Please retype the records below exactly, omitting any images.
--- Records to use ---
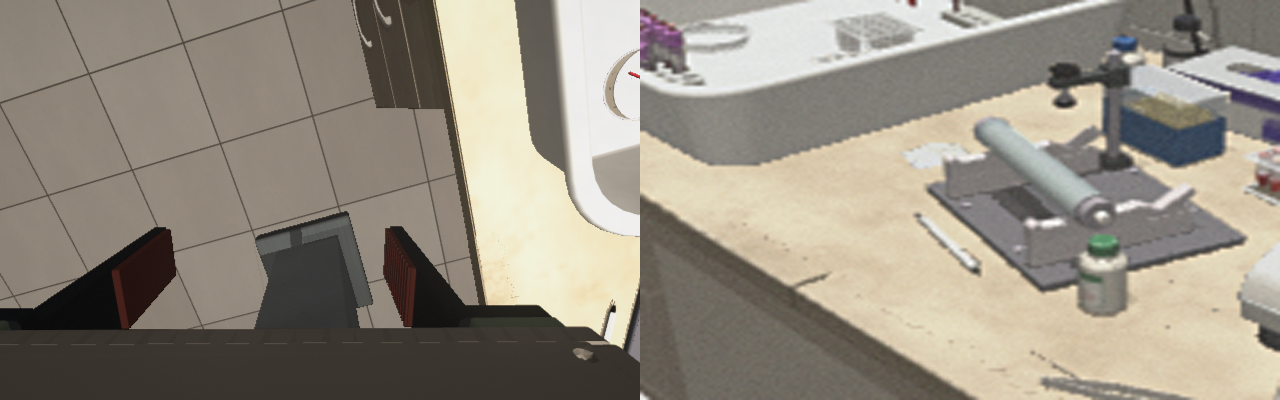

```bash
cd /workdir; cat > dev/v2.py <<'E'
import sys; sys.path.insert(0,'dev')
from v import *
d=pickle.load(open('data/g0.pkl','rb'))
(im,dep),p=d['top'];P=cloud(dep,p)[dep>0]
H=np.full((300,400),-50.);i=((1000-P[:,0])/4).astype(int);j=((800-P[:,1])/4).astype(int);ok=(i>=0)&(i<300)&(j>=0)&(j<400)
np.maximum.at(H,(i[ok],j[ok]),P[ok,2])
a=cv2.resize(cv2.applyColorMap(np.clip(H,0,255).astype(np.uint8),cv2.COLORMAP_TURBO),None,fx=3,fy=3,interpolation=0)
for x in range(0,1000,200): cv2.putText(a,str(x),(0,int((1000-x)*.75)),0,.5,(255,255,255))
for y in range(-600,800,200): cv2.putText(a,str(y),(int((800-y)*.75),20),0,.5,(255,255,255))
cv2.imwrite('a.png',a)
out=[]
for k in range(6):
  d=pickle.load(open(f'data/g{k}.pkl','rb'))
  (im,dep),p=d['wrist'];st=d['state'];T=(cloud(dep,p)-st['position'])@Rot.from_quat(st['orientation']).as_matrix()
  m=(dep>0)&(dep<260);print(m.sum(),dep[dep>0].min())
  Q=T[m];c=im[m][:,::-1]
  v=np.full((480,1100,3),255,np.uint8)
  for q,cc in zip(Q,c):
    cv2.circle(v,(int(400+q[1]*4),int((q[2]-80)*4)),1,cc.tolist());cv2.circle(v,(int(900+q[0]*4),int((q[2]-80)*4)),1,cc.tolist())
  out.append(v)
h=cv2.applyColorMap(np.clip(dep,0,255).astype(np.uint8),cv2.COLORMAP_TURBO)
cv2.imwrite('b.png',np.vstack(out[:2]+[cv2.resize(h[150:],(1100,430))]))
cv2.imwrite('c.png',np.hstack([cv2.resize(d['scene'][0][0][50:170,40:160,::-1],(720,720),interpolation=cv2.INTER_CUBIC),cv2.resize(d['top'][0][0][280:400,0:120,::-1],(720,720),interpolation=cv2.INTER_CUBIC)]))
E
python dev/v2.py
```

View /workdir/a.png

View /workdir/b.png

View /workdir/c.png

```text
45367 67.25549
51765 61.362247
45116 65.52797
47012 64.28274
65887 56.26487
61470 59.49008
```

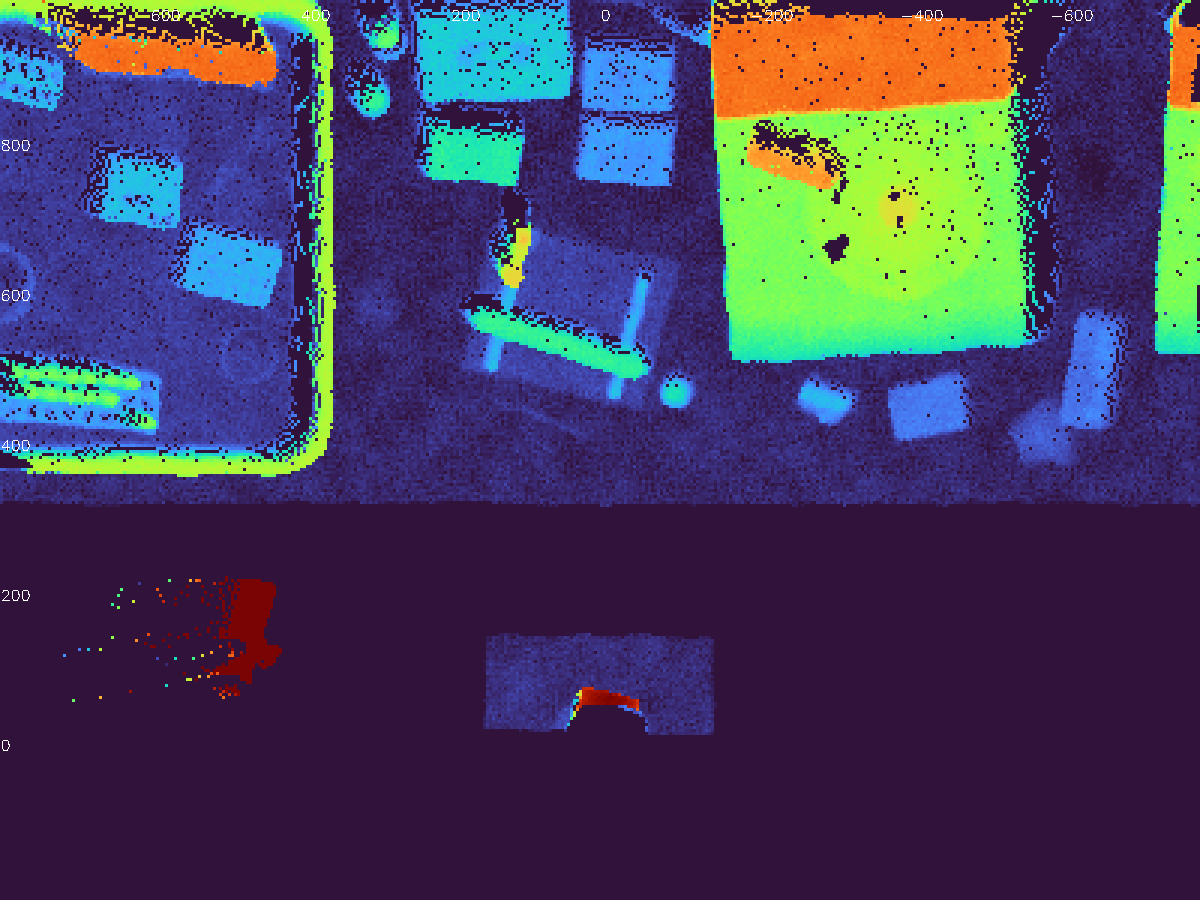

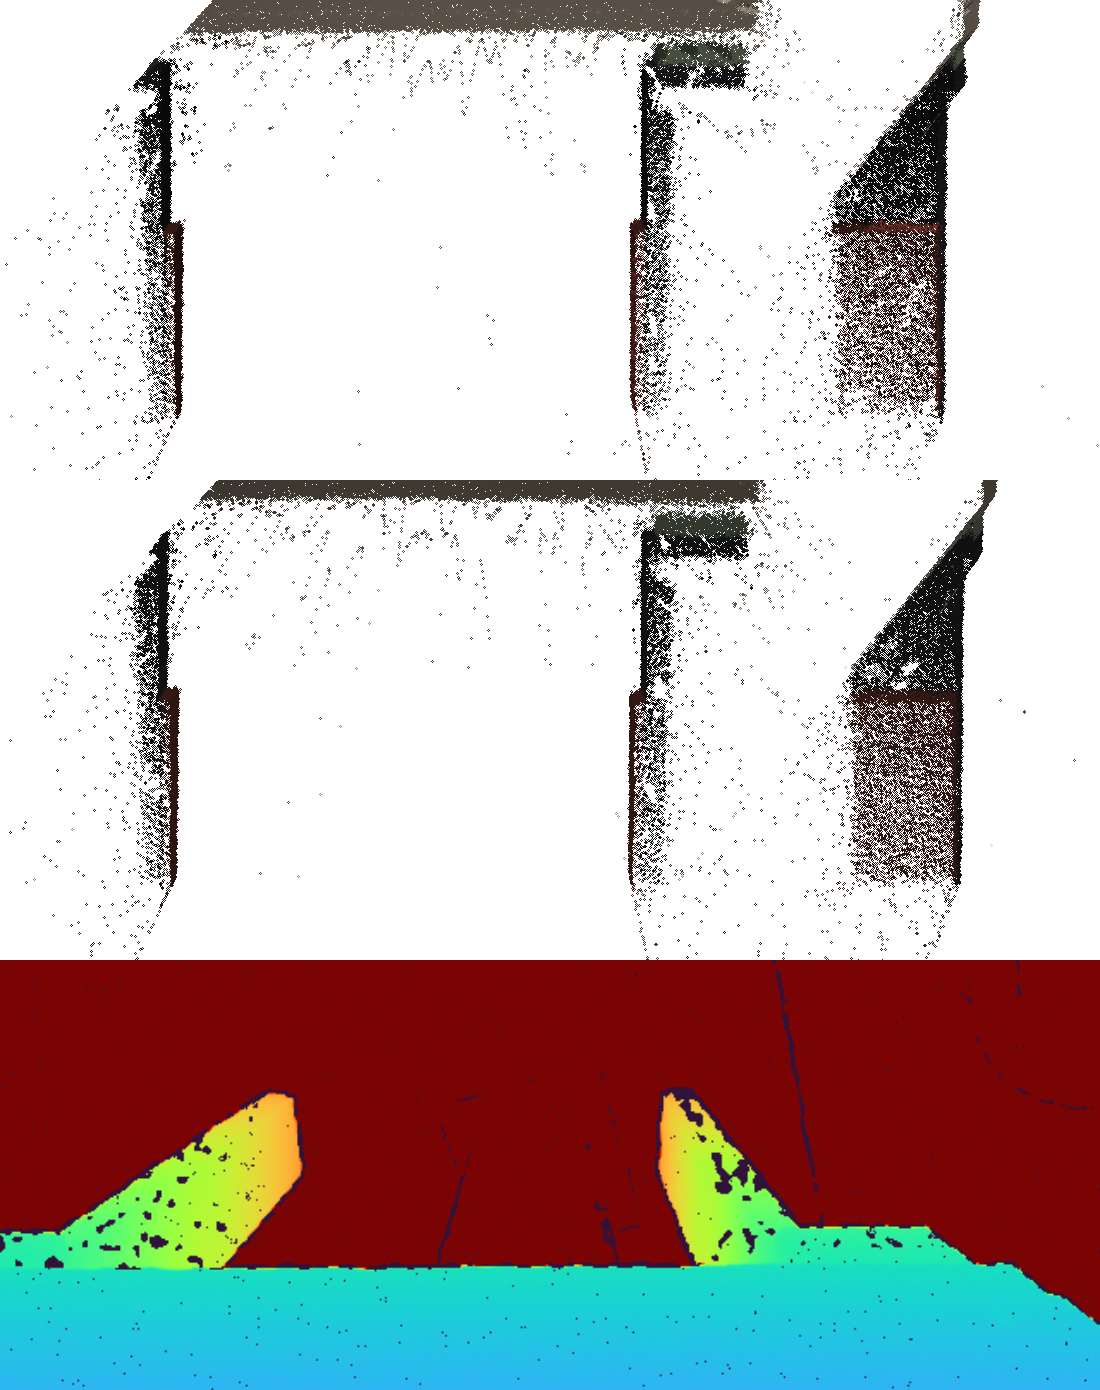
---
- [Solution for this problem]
```bash
cd /workdir; cat > dev/v2.py <<'E'
import sys; sys.path.insert(0,'dev')
from v import *
d=pickle.load(open('data/g0.pkl','rb'))
(im,dep),p=d['top'];P=cloud(dep,p)[dep>0]
H=np.full((300,400),-50.);i=((1000-P[:,0])/4).astype(int);j=((800-P[:,1])/4).astype(int);ok=(i>=0)&(i<300)&(j>=0)&(j<400)
np.maximum.at(H,(i[ok],j[ok]),P[ok,2])
a=cv2.resize(cv2.applyColorMap(np.clip(H,0,255).astype(np.uint8),cv2.COLORMAP_TURBO),None,fx=3,fy=3,interpolation=0)
for x in range(0,1000,200): cv2.putText(a,str(x),(0,int((1000-x)*.75)),0,.5,(255,255,255))
for y in range(-600,800,200): cv2.putText(a,str(y),(int((800-y)*.75),20),0,.5,(255,255,255))
cv2.imwrite('a.png',a)
out=[]
for k in range(6):
  d=pickle.load(open(f'data/g{k}.pkl','rb'))
  (im,dep),p=d['wrist'];st=d['state'];T=(cloud(dep,p)-st['position'])@Rot.from_quat(st['orientation']).as_matrix()
  m=(dep>0)&(dep<260);print(m.sum(),dep[dep>0].min())
  Q=T[m];c=im[m][:,::-1]
  v=np.full((480,1100,3),255,np.uint8)
  for q,cc in zip(Q,c):
    cv2.circle(v,(int(400+q[1]*4),int((q[2]-80)*4)),1,cc.tolist());cv2.circle(v,(int(900+q[0]*4),int((q[2]-80)*4)),1,cc.tolist())
  out.append(v)
h=cv2.applyColorMap(np.clip(dep,0,255).astype(np.uint8),cv2.COLORMAP_TURBO)
cv2.imwrite('b.png',np.vstack(out[:2]+[cv2.resize(h[150:],(1100,430))]))
cv2.imwrite('c.png',np.hstack([cv2.resize(d['scene'][0][0][50:170,40:160,::-1],(720,720),interpolation=cv2.INTER_CUBIC),cv2.resize(d['top'][0][0][280:400,0:120,::-1],(720,720),interpolation=cv2.INTER_CUBIC)]))
E
python dev/v2.py
```

View /workdir/a.png

View /workdir/b.png

View /workdir/c.png

```text
45367 67.25549
51765 61.362247
45116 65.52797
47012 64.28274
65887 56.26487
61470 59.49008
```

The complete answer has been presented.